O PIBID Geografia na UDESC: Contribuições para formação de professores

Larissa Anjos Santos, Rosa Elisabete M. W. Martins

Resumo


O Programa Institucional de Bolsa de Iniciação à docência – PIBID tem como propósito, segundo o decreto n° 7.219[1], incentivar a formação de docentes à educação básica, valorizar o magistério e dentre outros. Para tanto, através de programa de bolsas, o PIBID oportuniza graduandos de cursos de licenciatura o contato direto com a vivência escolar, onde podem ter a oportunidade de planejar e participar de experiências pedagógicas e práticas docentes de caráter inovador e interdisciplinar, buscando a superação de problemas identificados no processo de ensino-aprendizagem (MAKOWIECKY, 2015).

Tendo em vista o melhoramento do processo de formação de professores, o PIBID possibilita aos graduandos a integração teórico-prática em sua área de conhecimento durante toda a graduação, divergindo dos moldes curriculares normativos, que como aponta Rodrigues (2015), primeiro apresenta a ciência; depois, a sua aplicação, e por último, o estágio supervisionado que supõe a aplicação pelo estudante de conhecimentos técnicos e profissionais adquiridos ao longo de sua formação universitária. O programa possibilita ao graduando transitar pelo conhecimento teórico advindo da academia, juntamente com os conhecimentos oriundos das vivências dos estudantes, trabalhando de maneira efetiva, com o, denominado por Veiga Neto, “saber escolar”, que nada mais é que o “[...] conhecimento acadêmico que, num complicado processo de transposição didática, [é] transformado, adaptado e recontextualizado para depois ser ensinado” (VIEGA NETO – p. 40).
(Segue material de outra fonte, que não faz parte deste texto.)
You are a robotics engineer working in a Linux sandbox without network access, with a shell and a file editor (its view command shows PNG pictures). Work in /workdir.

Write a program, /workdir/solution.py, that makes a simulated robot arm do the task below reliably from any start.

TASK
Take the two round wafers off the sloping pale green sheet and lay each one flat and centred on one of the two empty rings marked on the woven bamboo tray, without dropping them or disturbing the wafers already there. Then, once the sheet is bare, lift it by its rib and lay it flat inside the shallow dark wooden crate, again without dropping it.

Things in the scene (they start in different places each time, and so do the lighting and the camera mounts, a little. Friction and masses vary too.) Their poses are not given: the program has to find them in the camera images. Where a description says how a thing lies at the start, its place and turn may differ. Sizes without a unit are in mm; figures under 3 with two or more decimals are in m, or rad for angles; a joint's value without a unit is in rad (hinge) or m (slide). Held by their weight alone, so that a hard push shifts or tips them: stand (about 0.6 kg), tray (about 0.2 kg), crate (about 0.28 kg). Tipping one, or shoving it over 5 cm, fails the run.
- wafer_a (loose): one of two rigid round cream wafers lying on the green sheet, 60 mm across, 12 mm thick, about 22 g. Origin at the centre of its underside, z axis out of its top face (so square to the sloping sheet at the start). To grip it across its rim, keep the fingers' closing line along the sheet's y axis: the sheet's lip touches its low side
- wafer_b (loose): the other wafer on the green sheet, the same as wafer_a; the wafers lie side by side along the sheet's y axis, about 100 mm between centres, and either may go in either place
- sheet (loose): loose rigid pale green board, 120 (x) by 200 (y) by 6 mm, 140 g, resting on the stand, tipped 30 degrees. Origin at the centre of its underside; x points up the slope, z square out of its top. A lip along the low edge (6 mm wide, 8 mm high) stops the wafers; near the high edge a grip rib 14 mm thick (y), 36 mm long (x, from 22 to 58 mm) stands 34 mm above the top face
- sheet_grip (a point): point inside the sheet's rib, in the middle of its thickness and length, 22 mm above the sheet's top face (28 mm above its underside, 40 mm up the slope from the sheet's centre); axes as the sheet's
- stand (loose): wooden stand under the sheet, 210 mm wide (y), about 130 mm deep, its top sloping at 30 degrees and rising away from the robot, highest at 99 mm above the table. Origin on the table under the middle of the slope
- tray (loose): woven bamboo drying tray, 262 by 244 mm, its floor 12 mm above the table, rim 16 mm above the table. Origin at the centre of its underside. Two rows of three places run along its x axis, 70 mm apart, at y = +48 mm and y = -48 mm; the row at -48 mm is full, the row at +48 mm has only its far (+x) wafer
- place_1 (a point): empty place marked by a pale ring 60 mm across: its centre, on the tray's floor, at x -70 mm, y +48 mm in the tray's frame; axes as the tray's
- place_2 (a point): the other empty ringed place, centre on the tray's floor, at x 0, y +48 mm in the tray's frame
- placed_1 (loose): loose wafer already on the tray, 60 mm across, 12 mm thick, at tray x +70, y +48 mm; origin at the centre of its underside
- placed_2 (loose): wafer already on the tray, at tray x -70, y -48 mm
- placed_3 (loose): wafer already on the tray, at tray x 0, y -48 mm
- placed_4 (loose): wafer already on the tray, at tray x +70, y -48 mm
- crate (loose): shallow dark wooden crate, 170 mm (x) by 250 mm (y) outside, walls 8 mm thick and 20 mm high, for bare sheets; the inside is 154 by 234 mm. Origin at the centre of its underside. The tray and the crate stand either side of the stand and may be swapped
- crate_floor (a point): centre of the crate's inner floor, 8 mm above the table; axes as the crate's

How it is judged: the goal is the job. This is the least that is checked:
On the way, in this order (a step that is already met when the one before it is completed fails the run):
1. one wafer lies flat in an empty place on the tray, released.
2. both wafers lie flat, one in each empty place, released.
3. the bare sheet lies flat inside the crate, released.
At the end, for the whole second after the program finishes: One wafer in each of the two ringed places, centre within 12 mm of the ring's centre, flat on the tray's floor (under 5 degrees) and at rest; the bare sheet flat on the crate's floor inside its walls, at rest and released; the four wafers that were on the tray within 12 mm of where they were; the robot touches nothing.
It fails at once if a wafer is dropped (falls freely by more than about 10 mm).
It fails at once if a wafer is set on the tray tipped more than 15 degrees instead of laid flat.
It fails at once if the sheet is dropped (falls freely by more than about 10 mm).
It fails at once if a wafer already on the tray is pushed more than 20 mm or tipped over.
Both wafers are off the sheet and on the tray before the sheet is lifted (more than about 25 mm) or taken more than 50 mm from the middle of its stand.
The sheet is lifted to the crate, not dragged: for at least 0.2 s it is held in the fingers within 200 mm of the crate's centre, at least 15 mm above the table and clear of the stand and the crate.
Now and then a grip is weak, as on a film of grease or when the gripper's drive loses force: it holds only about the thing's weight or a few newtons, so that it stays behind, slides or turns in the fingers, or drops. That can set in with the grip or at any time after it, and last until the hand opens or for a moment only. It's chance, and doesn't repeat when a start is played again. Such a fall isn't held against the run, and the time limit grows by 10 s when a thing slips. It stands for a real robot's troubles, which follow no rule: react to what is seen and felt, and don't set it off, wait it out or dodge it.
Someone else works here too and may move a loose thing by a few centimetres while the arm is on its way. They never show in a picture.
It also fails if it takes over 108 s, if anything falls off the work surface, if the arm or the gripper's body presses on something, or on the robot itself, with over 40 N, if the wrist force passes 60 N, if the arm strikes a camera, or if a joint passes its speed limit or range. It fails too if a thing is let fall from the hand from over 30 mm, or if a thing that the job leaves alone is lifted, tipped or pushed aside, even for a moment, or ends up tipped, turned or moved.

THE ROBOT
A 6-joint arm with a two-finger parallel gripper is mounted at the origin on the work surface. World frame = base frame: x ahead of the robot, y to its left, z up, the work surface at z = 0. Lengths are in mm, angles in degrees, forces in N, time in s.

Para tanto, essa aproximação do saber acadêmico com o saber escolar estabelece, não somente uma ruptura nos moldes de currículos normativos, mas também reconfigura os modelos de formação técnica e prática, que delineiam, segundo Rodrigues (2015) que os professores em formação devem compreender primeiramente a teoria na universidade para depois ir às escolas aplicar e praticar o que aprenderam (racionalidade técnica) ou que os conhecimentos necessários para o desempenho e exercício da profissão se dá somente no exercício da função (racionalidade prática).  Por isso, o programa contribui na formação de professores ao passo que trabalha com ambas perspectivas de maneira concomitante. 

A Universidade do Estado de Santa Catarina – UDESC, aderiu ao programa no edital CAPES 01/2011,e segundo Martins (2015): 

As ações propostas, em Geografia, visam, acima de tudo, pensar alternativas para o ensino desta ciência na educação básica, propiciando a pesquisa da realidade escolar e profissional por meio de um processo de estudo e problematização das questões que envolvem a docência. (MARTINS, 2015, p. 45)

Sendo assim, além das idas a escola para socialização de projetos e oficinas, o Pibid Geografia[2] proporciona aos bolsistas a participação em eventos e a aproximação da escrita acadêmica.

Na perspectiva de pensar propostas e alternativas para o ensino de geografia, o grupo do PIBID trabalha na perspectiva de que o currículo não é vinculado somente “como um fenômeno eminentemente escolar” (COSTA, WORTMANN e BONIN, 2016, p. 521), mas sim, que este tem o potencial de ser vislumbrado em artefatos culturais como filmes, revistas, séries televisivas, músicas e outros.

Atualmente o grupo é composto por cerca de oito bolsistas, entre remunerados e voluntários, que atuam no ensino fundamental de uma escola da Rede Estadual de Ensino de Santa Catarina com projetos e oficinas vinculados ao conteúdo programático das turmas. Algumas das oficinas que foram aplicadas no ano de 2017 trabalharam com a temática regiões e regionalização através de brincadeiras como cabra cega e caça ao tesouro. Outras, abordaram a temática de astronomia construindo nebulosas em utensílios recicláveis e outros.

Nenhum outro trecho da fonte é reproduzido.